Disposable scopes, Dr. Trivedi said, have opened the door to new possibilities in his own practice. “We’ve significantly increased the number of patients we can treat and accurately diagnose with the correct biliary problem and get them to the right treatment and for a lot of patients that means a transformative change in their life, going from being catheter dependent to living drain-free and cured of their problems.”
Disposable scopes make the technology more accessible, Dr. Trivedi said.
“With disposable endoscopes, we’ve taken care of that technology component,” he said. “You don’t have to build relationships in other departments in quite the same way and be dependent on whether they are not using the scope. That was a real key. Now you can have a vendor come and provide a cholangioscope per case and you throw it away, and it’s relatively affordable when you consider reimbursement.”
Due to the rise of this new accessible technology, Dr.

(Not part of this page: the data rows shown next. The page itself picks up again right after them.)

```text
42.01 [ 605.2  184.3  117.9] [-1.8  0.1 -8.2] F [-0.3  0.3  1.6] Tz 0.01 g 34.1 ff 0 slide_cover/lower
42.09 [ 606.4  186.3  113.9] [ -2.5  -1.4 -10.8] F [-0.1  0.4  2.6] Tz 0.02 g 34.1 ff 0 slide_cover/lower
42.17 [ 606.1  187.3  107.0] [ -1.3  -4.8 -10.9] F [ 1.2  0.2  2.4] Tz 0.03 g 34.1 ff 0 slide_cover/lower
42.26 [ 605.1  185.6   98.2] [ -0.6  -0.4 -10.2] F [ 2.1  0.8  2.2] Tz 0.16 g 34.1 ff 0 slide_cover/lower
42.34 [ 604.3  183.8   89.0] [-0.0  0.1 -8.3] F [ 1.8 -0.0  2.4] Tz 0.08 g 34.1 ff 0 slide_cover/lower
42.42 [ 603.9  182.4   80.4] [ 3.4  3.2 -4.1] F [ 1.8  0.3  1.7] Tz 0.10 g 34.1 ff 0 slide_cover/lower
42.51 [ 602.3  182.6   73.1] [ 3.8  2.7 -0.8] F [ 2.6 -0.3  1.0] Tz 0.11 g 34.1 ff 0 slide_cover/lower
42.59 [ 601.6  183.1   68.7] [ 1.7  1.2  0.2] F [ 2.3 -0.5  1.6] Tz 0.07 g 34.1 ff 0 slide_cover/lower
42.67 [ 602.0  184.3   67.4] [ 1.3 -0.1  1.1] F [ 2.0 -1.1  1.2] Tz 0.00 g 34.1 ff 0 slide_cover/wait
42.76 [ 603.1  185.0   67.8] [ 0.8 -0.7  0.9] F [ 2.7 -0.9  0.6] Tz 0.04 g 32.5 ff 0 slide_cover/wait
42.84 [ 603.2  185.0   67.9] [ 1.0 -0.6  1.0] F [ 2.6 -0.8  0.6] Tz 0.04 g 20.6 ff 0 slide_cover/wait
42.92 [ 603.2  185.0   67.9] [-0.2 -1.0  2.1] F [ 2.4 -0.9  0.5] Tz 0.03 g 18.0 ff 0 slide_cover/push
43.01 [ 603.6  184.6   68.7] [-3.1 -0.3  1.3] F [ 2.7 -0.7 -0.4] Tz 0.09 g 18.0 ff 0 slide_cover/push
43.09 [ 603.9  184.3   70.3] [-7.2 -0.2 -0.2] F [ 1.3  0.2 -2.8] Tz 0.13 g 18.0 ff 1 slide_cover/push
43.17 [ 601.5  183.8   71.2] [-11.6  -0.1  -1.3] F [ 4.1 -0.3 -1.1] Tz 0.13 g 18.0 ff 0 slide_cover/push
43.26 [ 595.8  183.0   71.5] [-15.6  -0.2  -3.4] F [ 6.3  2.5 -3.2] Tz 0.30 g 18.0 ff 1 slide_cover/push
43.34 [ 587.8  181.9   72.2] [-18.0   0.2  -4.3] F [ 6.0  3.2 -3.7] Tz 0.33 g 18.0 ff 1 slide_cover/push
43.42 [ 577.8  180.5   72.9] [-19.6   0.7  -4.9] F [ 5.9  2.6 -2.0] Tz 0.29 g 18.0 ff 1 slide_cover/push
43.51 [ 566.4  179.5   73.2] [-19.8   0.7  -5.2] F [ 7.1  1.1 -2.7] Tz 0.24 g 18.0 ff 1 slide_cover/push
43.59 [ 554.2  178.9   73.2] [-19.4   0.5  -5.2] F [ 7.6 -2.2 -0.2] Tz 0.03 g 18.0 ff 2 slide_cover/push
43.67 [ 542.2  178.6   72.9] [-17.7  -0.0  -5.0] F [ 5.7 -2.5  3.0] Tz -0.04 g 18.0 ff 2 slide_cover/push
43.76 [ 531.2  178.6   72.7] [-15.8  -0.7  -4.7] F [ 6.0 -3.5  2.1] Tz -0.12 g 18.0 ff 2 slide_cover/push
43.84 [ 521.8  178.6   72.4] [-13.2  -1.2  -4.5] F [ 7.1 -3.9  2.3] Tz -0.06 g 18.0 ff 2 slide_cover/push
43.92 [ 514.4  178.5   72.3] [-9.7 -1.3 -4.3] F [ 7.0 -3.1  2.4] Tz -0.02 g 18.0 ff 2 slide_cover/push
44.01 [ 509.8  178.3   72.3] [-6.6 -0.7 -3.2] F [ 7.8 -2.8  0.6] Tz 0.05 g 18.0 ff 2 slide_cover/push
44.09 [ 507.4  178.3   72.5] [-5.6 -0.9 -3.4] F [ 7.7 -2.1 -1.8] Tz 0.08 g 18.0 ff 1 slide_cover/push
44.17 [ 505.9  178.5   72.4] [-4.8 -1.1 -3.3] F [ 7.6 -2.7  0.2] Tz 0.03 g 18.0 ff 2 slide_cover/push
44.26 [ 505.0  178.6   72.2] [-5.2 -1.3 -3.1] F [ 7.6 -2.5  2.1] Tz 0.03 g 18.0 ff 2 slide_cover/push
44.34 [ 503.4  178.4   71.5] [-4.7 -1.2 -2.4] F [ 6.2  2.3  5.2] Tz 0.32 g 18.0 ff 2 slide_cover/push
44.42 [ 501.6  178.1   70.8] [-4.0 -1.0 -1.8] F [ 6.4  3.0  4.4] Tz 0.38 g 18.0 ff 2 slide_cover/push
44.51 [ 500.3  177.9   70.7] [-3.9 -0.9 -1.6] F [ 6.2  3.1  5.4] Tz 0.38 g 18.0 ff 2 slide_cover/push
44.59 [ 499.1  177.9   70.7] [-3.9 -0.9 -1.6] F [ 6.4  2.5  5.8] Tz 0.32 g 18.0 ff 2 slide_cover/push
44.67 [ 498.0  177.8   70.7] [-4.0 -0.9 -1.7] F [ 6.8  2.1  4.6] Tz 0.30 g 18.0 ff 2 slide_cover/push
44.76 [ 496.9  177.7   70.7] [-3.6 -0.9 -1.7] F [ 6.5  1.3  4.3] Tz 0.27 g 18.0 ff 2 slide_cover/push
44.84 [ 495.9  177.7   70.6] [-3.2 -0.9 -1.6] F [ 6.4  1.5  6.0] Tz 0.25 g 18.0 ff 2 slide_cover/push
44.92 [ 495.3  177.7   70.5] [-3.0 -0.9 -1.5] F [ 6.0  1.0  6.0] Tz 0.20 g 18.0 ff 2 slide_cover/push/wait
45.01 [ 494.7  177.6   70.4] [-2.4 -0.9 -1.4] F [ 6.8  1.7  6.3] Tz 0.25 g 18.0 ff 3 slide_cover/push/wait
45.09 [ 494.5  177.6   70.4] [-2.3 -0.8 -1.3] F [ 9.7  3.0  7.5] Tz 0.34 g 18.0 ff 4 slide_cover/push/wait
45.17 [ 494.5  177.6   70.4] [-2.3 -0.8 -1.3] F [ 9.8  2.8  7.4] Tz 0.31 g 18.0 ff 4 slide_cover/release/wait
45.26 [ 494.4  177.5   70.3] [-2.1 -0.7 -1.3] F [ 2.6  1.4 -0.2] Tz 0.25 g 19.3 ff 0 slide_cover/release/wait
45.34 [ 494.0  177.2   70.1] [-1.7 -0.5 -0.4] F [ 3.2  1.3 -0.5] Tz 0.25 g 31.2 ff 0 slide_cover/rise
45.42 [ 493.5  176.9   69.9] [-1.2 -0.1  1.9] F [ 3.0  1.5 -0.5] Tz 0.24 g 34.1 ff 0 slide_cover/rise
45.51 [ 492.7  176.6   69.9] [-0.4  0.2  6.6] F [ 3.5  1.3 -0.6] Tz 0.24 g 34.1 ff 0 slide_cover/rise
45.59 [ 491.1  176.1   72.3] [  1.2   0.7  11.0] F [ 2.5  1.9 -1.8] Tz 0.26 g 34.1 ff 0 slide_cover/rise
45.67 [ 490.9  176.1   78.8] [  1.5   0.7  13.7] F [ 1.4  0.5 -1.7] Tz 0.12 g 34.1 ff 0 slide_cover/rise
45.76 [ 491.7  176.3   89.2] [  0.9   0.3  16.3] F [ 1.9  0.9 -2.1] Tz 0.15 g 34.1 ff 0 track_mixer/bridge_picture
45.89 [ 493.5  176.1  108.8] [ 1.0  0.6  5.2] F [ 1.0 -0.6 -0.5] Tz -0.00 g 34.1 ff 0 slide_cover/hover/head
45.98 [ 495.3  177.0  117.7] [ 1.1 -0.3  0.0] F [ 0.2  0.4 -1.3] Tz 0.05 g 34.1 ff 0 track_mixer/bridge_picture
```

Trivedi believes that it’s never been a better time to get involved.
“We are in a new era of biliary intervention, and this is transforming diagnosis and treatment,” he said. “The time to start getting into this space is right now—we have good data and society support to be able to shorten the learning curve significantly at this point. And what is clear is that if it’s not in your toolkit, then there’s an inherent limitation in what you can do in terms of accuracy and effectiveness of both diagnosis and treatment.”
One way to get involved is through enrolling in the PCPS registry to share and collect data.
Collecting the data
According to researchers, those who do scope work typically only do a handful of interventions each year—so they need a lot more data than each site can individually produce in order to answer questions and fully investigate the effectiveness of PCPS. The data registry will not only solve this problem, but also encourage education and learning, researchers believe.
But one of the roadblocks with registries, Dr. Singh said, is the onus it puts on staff to input data. “People are eager to join, but so many cannot dedicate the time to inputting data,” he said.
Following a research consensus panel held in 2022 to identify priorities regarding percutaneous image- and endoscopy-guided procedures for biliary and gallbladder diseases, the PCPS registry was awarded a grant to support Dr. Singh’s efforts.
The grant from SIR Foundation will provide financial support for a dedicated staff member at each location and enable them to spend the time required to input registry data. “Many sites could not have participated without the support offered by the grant—this grant saved the project,” Dr. Singh said.
Obtaining the grant
Dr. Singh received the SIR Foundation grant through the letter of intent (LOI) process, wherein physicians interested in conducting a research trial, registry or other type of study can submit an LOI which describes the project’s significance, proposed data outcomes and intended role of SIR Foundation. Researchers can follow one of three pathways when submitting an LOI, depending on whether they would like support for a registry, trial or research consensus panel.
Conclusion
The registry is currently enrolling, Dr. Singh says. Researchers hope to enroll at least 540 participants within the registry over the next five years and are seeking non-pregnant adult patients with clinical indications for the PCPS procedure.
The opportunities created by the registry may be transformative, Dr. Singh says.
“By having data to support the efficacy of scopes in existing procedures, it will demonstrate the utility of the scope for our IR patients.”